Microscopy of hepatitis viruses
A microscopy unit was established at the Heidelberg Partner Site for research groups from the research field “Hepatitis” and other research fields including “Emerging Infections”, “Malaria and Neglected Tropical Diseases” and “HIV” in particular. The working group microscopy of hepatitis viruses enables research groups to conduct their analyses and investigate live cells and tissues infected with hepatitis viruses and other pathogens at the required biosafety levels 2 and 3. Using the imaging methods provided for at this working group, researchers have been able to decode the mechanisms of action of different antiviral substances and have also been able to characterise the various interactions between viruses and host cells.
In addition, electron and correlative microscopy methods are available for use in joint projects. Furthermore, training in light and electron microscopy is provided.
Hepatitis viruses that are pathogenic for humans, such as the hepatitis B virus (HBV) and the hepatitis C virus (HCV), may only be investigated in biosafety level 3 laboratories. Biosafety level 3 laboratories are only available on a limited basis due to the elaborate technical requirements, and advanced microscopy techniques are rarely available within these laboratories as they are very costly. This presents a major obstacle to research as the viruses and many other pathogens can only be studied in live cells.
See more about the Hepatitis C virus life cycle
For this reason, Professor Bartenschlager established the working group microscopy of hepatitis viruses within his department to enable the investigation of cells infected with hepatitis and other viruses at high biosafety levels.
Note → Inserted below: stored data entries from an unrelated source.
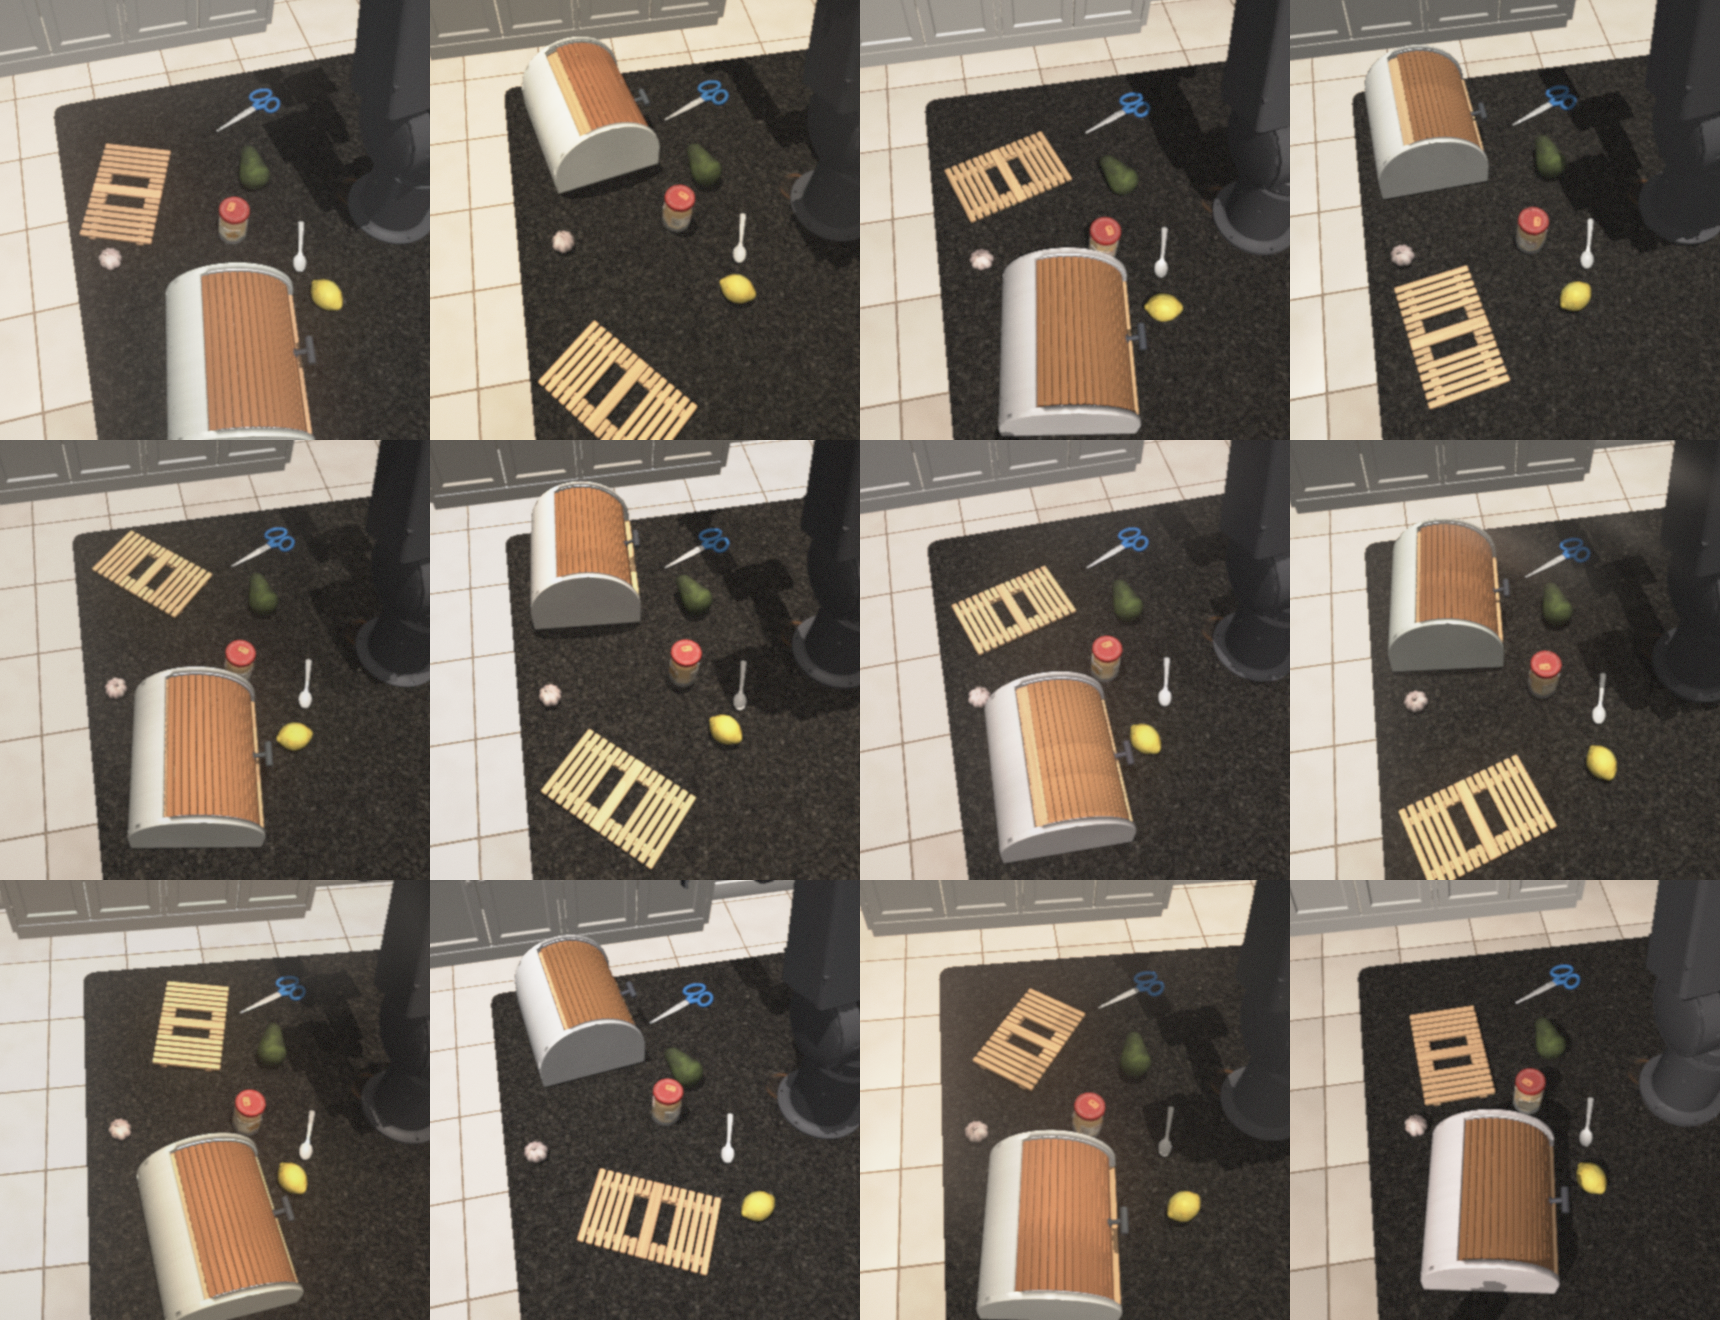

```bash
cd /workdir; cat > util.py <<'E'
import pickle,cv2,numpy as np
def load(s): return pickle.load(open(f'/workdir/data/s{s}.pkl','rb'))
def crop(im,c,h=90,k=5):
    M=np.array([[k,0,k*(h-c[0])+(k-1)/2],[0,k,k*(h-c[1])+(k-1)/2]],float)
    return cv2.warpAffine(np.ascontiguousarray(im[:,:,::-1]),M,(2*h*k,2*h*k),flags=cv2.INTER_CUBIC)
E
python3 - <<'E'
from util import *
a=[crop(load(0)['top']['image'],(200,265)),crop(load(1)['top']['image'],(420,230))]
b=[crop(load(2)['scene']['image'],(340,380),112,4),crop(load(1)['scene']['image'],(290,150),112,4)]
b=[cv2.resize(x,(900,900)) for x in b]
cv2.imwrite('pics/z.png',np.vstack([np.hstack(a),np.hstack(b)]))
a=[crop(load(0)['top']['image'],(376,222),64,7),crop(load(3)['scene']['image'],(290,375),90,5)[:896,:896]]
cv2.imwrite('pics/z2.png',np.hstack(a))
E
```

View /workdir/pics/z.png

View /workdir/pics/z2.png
This working group provides the opportunity to conduct microscopic analysis of live cells, for example, to study the dynamics of an infection or the efficacy of antiviral drugs. It has enabled scientists to demonstrate that daclatasvir and other NS5A inhibitors block hepatitis C virus replication by preventing the virus from building replication factories. Our working group also played a crucial role in describing a new pathway of HCV spread within a cell cluster through extracellular vesicles. These vesicles utilise the cell's own lipoprotein system and escape the antiviral antibodies of the immune system.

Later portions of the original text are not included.